I just bought and read the book sesstaaak recommended. It's really good. Nthing.

I am a C-level executive at a startup managing about 50 employees, with a new baby, and I did a couple of things:

1) I left a detailed action plan. I wrote a chart of all my major areas of responsibilities, and identified who would be in charge of that while I was gone, and who would be playing a supporting role. All the other executives and my team got a copy of this chart before I left. I also left personalized notes to each of my direct reports about what I expected of them while I was away.

2) Time for your deputies to step up. This has been said, but my leave has been a wonderful opportunity to see junior folks step up and take on more decision-making responsibility. The business is thriving right now, so they've done a great job with things like running meetings, hiring, and making calls on new products.

3) I'd recently promoted my former executive assistant. That person, who is a total star, kind of knew my brain inside and out and they were able to be a sounding board for the rest of the team who sometimes "wanted to know what Yearly thinks..." I trusted them to interpret my general approaches and they've done a great job guiding mid-level execs with how I'd approach a given problem.

4) I was able to hire a near-replacement 3 weeks before I left. This was tricky, because we had virtually no overlap in the office, but it was key. I had left some room in my staffing budget in 2016 for this pretty senior hire — and we were able to get somebody in right before I went out on leave. She turned out to be fantastic and really stepped in in a few areas where my existing deputies couldn't.

Good luck to you! And do check out that book.
posted by yearly at 3:19 PM on October 1, 2016 [1 favorite]

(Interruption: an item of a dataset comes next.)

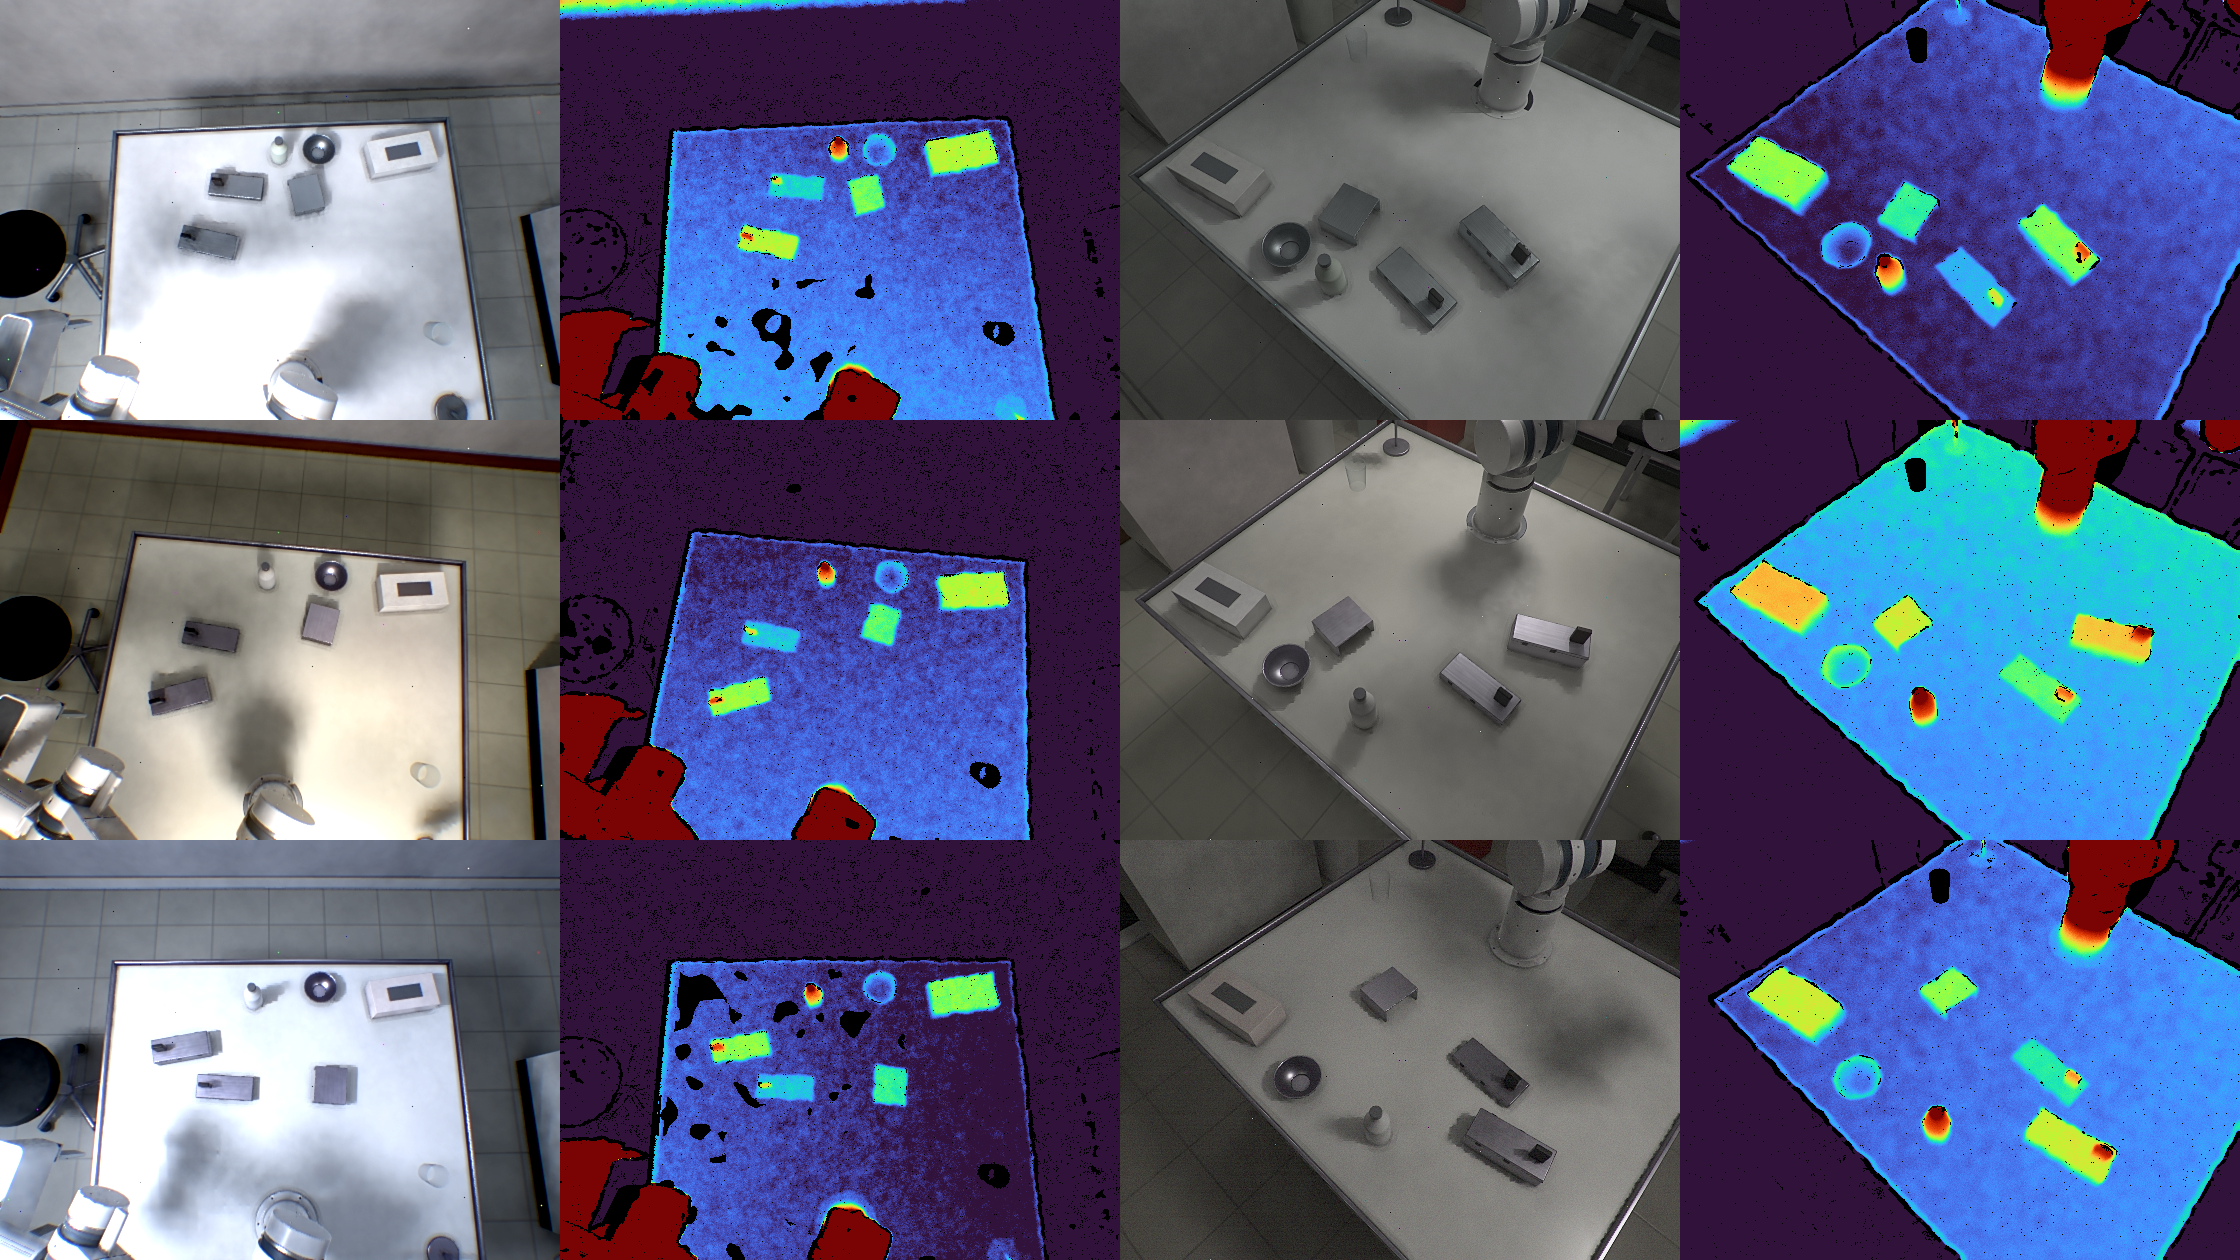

Great advice above. I was unable to get support for a temp to help handle anything for my team while I was out, so I tapped one person specifically on my team to step up and spent around six months prepping them to handle day-to-day team support. When I came back, we promoted her based on the work she'd done and I was able to elevate in my role. Didn't know this was a Lean In thing, but it worked for me.

For strategy stuff, I did my best to look at the LRP and make sure I had a plan for the things we knew were coming. The rest fell to my boss while I was out.

And then for having a "seat at the table" for meetings & initiatives - manager peers from my department were a huge help here. Most had kids, had been through this themselves, and understood the need and so were happy to fill in for me, so ymmv here.